Bund, Länder und Kommunen sehen sich in den kommenden Jahren mit erheblich geringeren Steuereinnahmen konfrontiert. Laut der aktuellen Prognose des Arbeitskreises Steuerschätzung muss der Staat bis 2028 mit Mindereinnahmen in Höhe von 58,1 Milliarden Euro auskommen, eine Summe, die deutlich unter den Erwartungen vom Frühjahr liegt. Dieser Rückgang verschärft die ohnehin angespannte Haushaltslage und könnte die Spannungen innerhalb der Ampelkoalition weiter befeuern.
Finanzminister Lindner: „Zusätzliche Konsolidierung notwendig“
Der Rückgang der Steuereinnahmen betrifft insbesondere den Bund, der allein bis 2028 rund 12,7 Milliarden Euro weniger einnehmen wird. Im laufenden Jahr beträgt das Minus gegenüber der Mai-Schätzung bereits 3,4 Milliarden Euro. Auch die Länder und Kommunen sind betroffen: Für 2024 wird ein Rückgang von 2,3 Milliarden Euro bei den Ländern und 600 Millionen Euro bei den Kommunen erwartet.

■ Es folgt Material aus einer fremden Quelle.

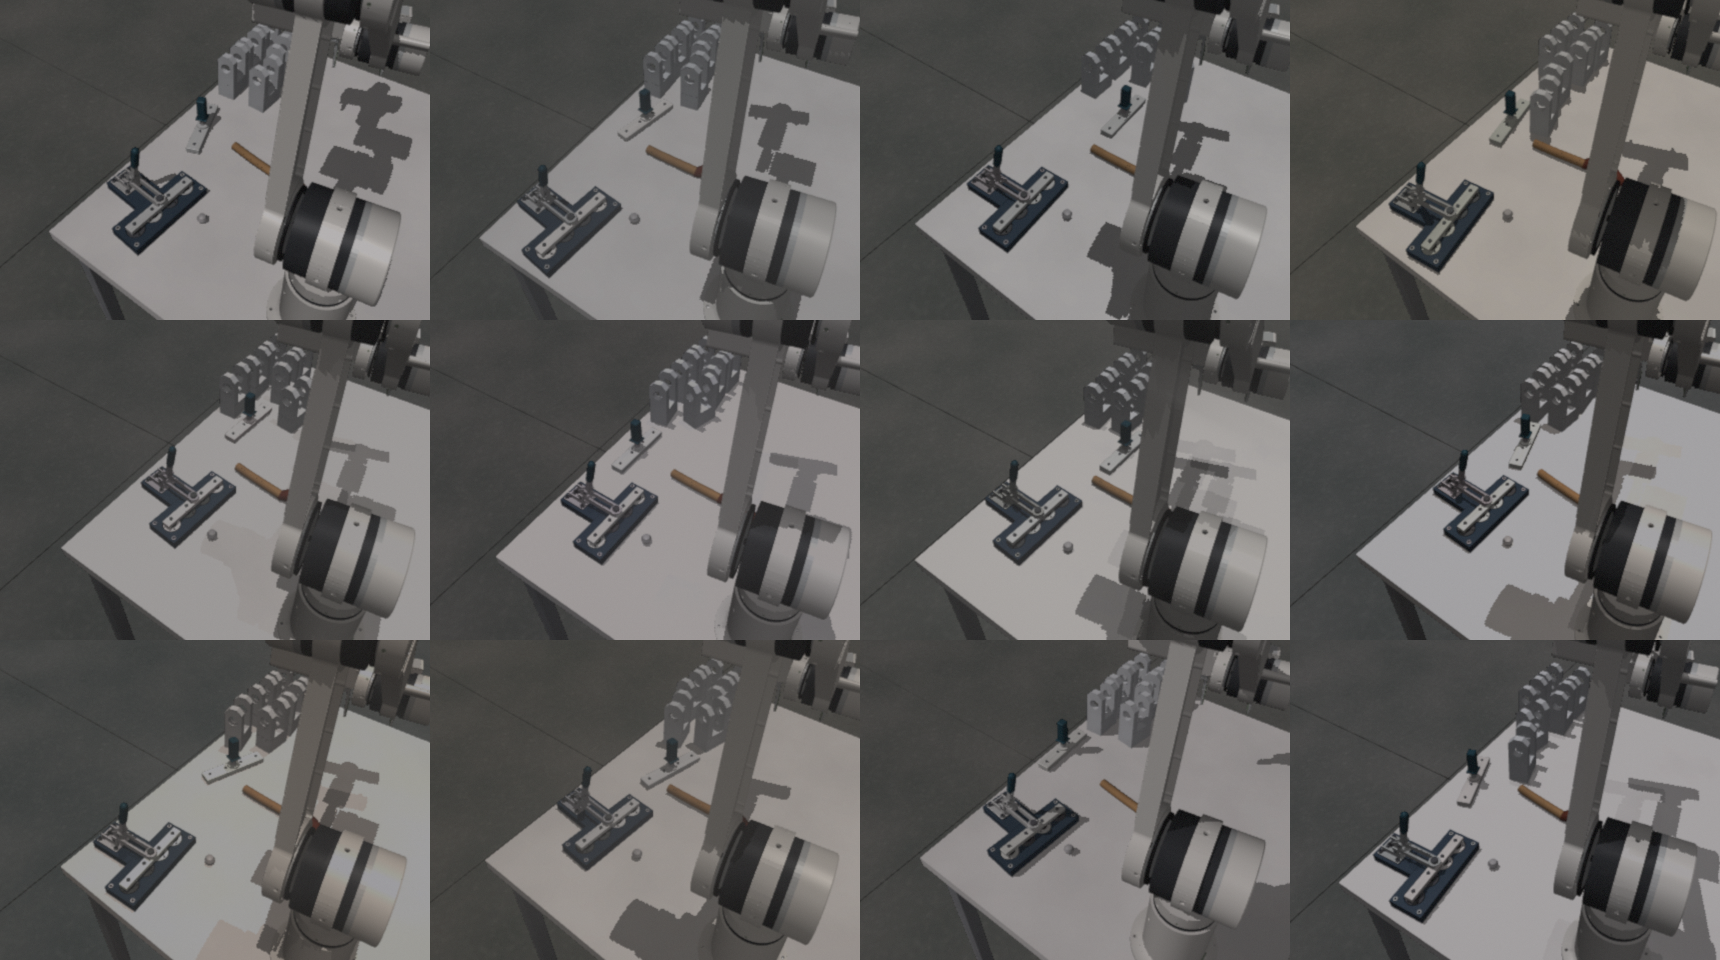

„Neue Spielräume im Haushalt ergeben sich nicht“, erklärte Finanzminister Christian Lindner (FDP) in einer Pressekonferenz in Washington. Er betonte, dass zusätzliche Einsparungen notwendig sein werden, und warnte: „Nicht jede staatliche Leistung wird noch möglich sein.“ Lindners Aussage verdeutlicht, dass der finanzielle Spielraum des Staates in den kommenden Jahren stark eingeschränkt sein wird.
Ursachen: Konjunkturschwäche und mangelnde Investitionen
Der Abschwung der Konjunktur ist laut Ökonomen der Hauptgrund für das Einbruch bei den Steuereinnahmen. Friedrich Heinemann vom Zentrum für Europäische Wirtschaftsforschung (ZEW) weist darauf hin, dass die Flaute „voll auf die Einnahmen durchschlägt“. Heinemann kritisierte, dass es unrealistisch sei, gleichzeitig in Zukunftsprojekte zu investieren und immer neue Ansprüche an den Staat zu stellen, von Pflege und Gesundheit bis hin zu Renten. „Politik und Öffentlichkeit müssen endlich aufwachen,“ so der Wirtschaftsexperte.
Opposition macht Ampelkoalition verantwortlich
Die Union gibt der Ampelkoalition die Schuld an der schwierigen finanziellen Lage. Mathias Middelberg, stellvertretender Vorsitzender der Unionsfraktion, warf SPD, Grünen und FDP vor, die aktuelle Steuerschätzung sei „das Ergebnis der chaotischen Wirtschaftspolitik“ der Bundesregierung. Er kritisierte den Dauerstreit innerhalb der Regierung, der das Vertrauen von Verbrauchern und Unternehmen zerstöre. „Die Spielräume für den Haushalt 2025 werden jetzt noch enger“, betonte Middelberg und forderte eine konsequente Sparpolitik sowie eine effektive Umstrukturierung im Haushalt.
Die Prognosen zeigen klar: Der Staat steht vor finanziell schwierigen Zeiten. Der Druck, Ausgaben zu überdenken und gezielt zu kürzen, wird in den kommenden Jahren deutlich steigen.